Hawkins departed the room, and as he did he ran into Marker. "Her's got a good temper on her, eh, Marker. You must have been given the back of her tongue many times, her growing up in this house."

"Her Grace is generous of heart, and sweet-natured most of the time," Marker replied stiffly. He thought the valet presumptuous to say the least. "If she has chastised you then it is because you deserved it. I understand the duke has returned home with a chill. Obviously he was not warmly enough dressed by you this morning. You had best watch your place, Hawkins. There are those who would be eager to serve His Grace if you cannot."

"Tough old bird, ain't he?" Hawkins heard behind him, and turned about to see Honor standing there.

"I've had two dressings-down in a very short time," Hawkins said sourly. "For a lass with no background so to speak, your mistress is a proper Tartar, Honor."

"You watch your mouth, Hawkins," Honor said, suddenly angry. "I'll hear naught against my lady. You didn't do your duty."

"He don't like flannel drawers," Hawkins said stubbornly, "and I can't make him wear a hat if he don't want to. I'm his valet, not his ma."

"You have your orders from Her Grace," Honor warned him. "The duke will obey if you tell him she says it. He loves her something fierce."

"I'd like to love you," Hawkins said slyly to Honor.

"When you do your duty better," Honor said, "we'll see if I let you walk out with me."

"Didn't say nothing about walking out," Hawkins replied.

"Then you'll not be loving me. I'm a proper girl, Hawkins, and best you understand that right now," Honor answered him. Then with a flounce of her skirts she was off.


***

In the little drawing room Allegra wrote her note to Caroline and Eunice. She dispatched it with a footman, and returned upstairs to where her husband lay. Supper was brought. Cook had followed the duchess's instructions. There was a thick, rich soup which Allegra fed to her husband, sitting on the side of the bed as she spooned it into his mouth. Then she coaxed him to eat a bit of capon with some bread and butter. And finally the cook had provided a silken egg custard that the duke very much enjoyed. And when her husband had been fed, Allegra sat down at a small table and ate her own supper as Quinton watched, slowly sipping a glass of ruby port as he did so.

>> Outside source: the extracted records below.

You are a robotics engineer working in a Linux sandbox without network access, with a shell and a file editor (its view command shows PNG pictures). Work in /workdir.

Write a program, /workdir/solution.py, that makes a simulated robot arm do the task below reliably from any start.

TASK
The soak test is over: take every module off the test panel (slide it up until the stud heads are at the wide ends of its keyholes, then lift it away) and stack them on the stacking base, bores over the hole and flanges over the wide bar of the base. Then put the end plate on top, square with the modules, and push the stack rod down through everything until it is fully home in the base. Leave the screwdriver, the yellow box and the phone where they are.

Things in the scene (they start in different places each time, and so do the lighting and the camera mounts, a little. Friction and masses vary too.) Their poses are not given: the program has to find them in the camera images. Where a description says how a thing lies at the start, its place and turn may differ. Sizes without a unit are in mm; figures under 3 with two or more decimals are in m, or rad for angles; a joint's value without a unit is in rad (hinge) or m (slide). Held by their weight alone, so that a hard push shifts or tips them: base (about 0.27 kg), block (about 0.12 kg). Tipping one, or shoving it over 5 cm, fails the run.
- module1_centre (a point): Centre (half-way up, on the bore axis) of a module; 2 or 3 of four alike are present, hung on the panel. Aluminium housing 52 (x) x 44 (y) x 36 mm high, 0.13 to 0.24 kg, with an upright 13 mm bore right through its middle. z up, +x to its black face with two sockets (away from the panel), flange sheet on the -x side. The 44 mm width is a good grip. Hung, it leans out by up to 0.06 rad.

A footman came, and cleared the dishes away. Then Honor helped her mistress to prepare for her bed. When she was washed and in her nightgown and cap, Allegra dismissed her maidservant for the night. Wrapping a lacy shawl about herself she sat down by the fire.

"Come to bed," the duke said softly.

"Shortly," she replied.

"Why do you sit by the fire?" he asked her.

"So I may have the privacy to say my prayers," Allegra responded. "I pray each morning and each evening, Quinton."

"Who taught you to do that?" he wondered aloud. "You had no mother."

"Papa taught me. He said that one day I would have children of my own, and it would be my duty to teach them to pray to our creator. Didn't your mama teach you and George to pray before she died?"

"I think I remember her with me, but George was too young," he replied.

For several minutes the room was silent but for the crackle of the fire. Finally Allegra arose, and snuffing out all the candles in her bedchamber climbed into bed next to her husband. "There," she told him, snuggling into his arms.